🤖 AI Summary
This work addresses the absence of rotation-equivariant positional encodings—specifically Rotary Position Embeddings (RoPE)—for non-grid graph-structured data. We propose WIRE, the first general-purpose RoPE extension to arbitrary graphs. WIRE constructs rotational transformations grounded in graph wavelet analysis, inherently satisfying permutation equivariance over node orderings and compatibility with linear attention mechanisms.
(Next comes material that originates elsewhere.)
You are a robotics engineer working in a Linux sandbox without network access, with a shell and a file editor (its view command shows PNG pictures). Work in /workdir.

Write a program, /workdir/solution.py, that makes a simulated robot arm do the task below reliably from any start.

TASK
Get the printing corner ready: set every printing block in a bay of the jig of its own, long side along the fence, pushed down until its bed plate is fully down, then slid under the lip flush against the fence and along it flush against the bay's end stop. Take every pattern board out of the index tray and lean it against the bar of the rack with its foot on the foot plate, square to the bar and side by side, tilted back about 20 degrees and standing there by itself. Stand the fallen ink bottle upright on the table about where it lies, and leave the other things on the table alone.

Under mild conditions, it asymptotically approximates graph resistance distance, thereby explicitly encoding structural similarity. Parameter-free and plug-and-play, WIRE integrates seamlessly into diverse graph neural networks without architectural modification. Extensive experiments demonstrate that WIRE consistently outperforms existing positional encoding methods on tasks including monochromatic subgraph detection, point cloud semantic segmentation, and multiple standard graph benchmarks. Gains are especially pronounced on structure-sensitive tasks, validating both its theoretical foundation and empirical efficacy.
📝 Abstract
We introduce WIRE: Wavelet-Induced Rotary Encodings. WIRE extends Rotary Position Encodings (RoPE), a popular algorithm in LLMs and ViTs, to graph-structured data. We demonstrate that WIRE is more general than RoPE, recovering the latter in the special case of grid graphs. WIRE also enjoys a host of desirable theoretical properties, including equivariance under node ordering permutation, compatibility with linear attention, and (under select assumptions) asymptotic dependence on graph resistive distance. We test WIRE on a range of synthetic and real-world tasks, including identifying monochromatic subgraphs, semantic segmentation of point clouds, and more standard graph benchmarks. We find it to be effective in settings where the underlying graph structure is important.